The media played a role in that by, one, not highlighting the male victims of sexual assault, and two, elevating stories that may not have been accurate that targeted innocent men or those like Aziz Ansari. It was a two-pronged sword of ignoring an issue with victims attached while at the same time pushing any story that targeted the same gender without any consideration to the implications of such actions.
A good solution to this is for the mainstream media outlets to develop specialized personnel that can respond if someone calls their news stations or places of work.
For example, a person could have been raped, a judge gives a terrible ruling such as the Brock Turner case, and many outlets wouldn’t have trained personnel on staff to help deal with someone who may call in to report what happened in their case. Sometimes, people utilize the media to spread a message to the people to motivate action. Our media outlets and organizations must provide a safe pipeline for victims to report things that may occur.
If media organizations have victims of sexual assault on staff then perhaps creating stories and dialogues utilizing that staff member could be beneficial.

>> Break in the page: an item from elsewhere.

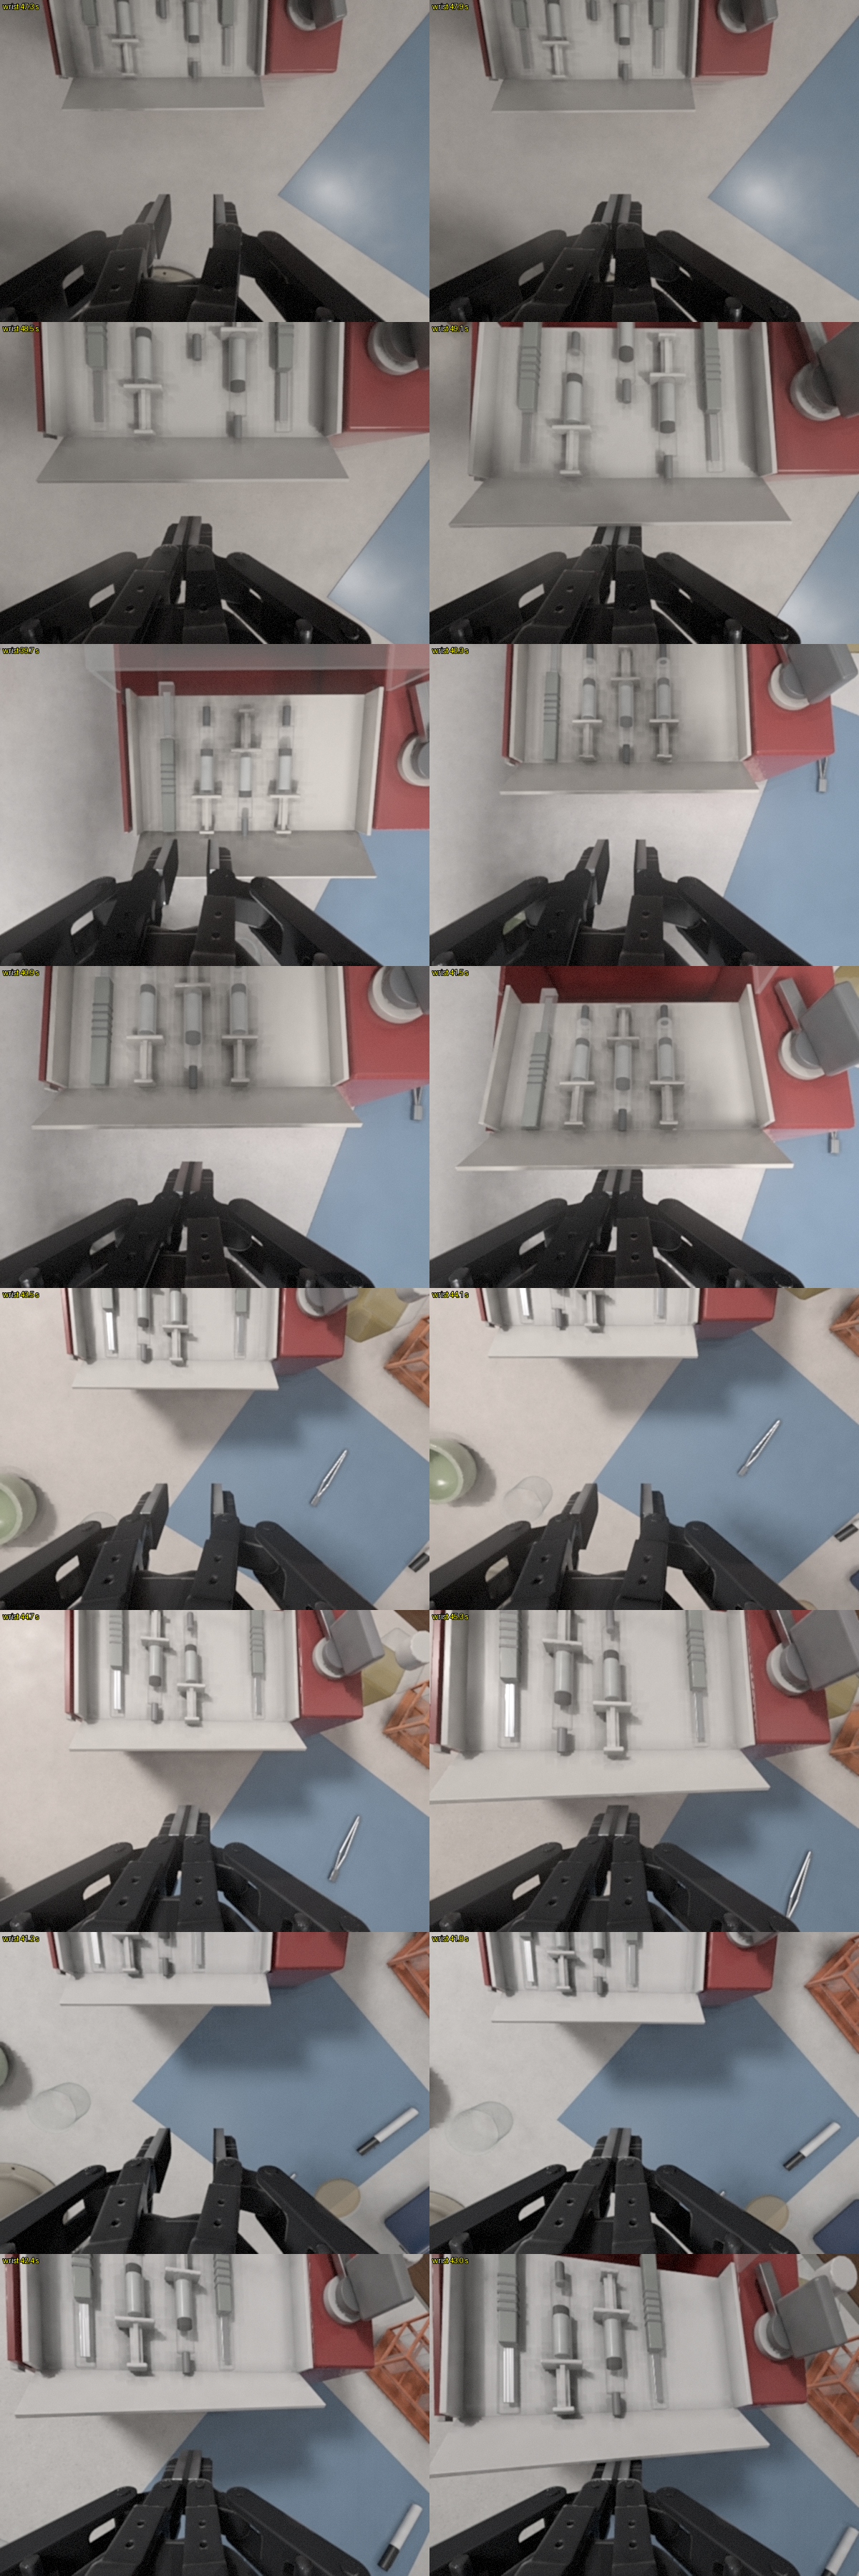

That would show that there are those in positions of power and influence that could identify with a victim. Having someone to look up to who experienced something similar in life could promote a culture of ending silence.
After all, isn’t that the whole point of the #MeToo movement?
Lack of Political Support
Point #3 explains part of this point. The politicians who push every story with a woman being the victim of sexual assault but never addressing the male victims are apart of the problem. Women being victims should always be highlighted. However, the same should be true for male victims as well.
When the Bret Kavanaugh situation was occurring we got stories and we don’t know one way or the other if those stories were accurate. However, millions were spent investigating Justice Kavanaugh into allegations of sexual assault but much less consideration is given to all the men in prisons who are raped on a darn near-daily basis.
We are not suggesting Mr. Kavanaugh should not have been investigated. All allegations of sexual assault should be investigated regardless if someone thinks those allegations have merit or not.
However, if such resources can be utilized with such speed and resolve then perhaps some of those same funds could have been utilized to investigate male sexual assault stories.
We must demand more of our leaders and lawmakers to address this growing problem that affects millions of our fellow Americans. Politicians, in particular, must address this problem and draft legislation to combat the unacceptable amount of sexual assault victims.
We must address the specter of sexual assault and squash out perpetration and victimization with equal rigor.
We cannot allow this epidemic to flourish and yet call ourselves a civilized society. Together, we can take a stand against sexual assault. We need to fight together no matter what the gender the victim just so happens to be.
That is equality. Anything less than equality produces a situation where work has to be done.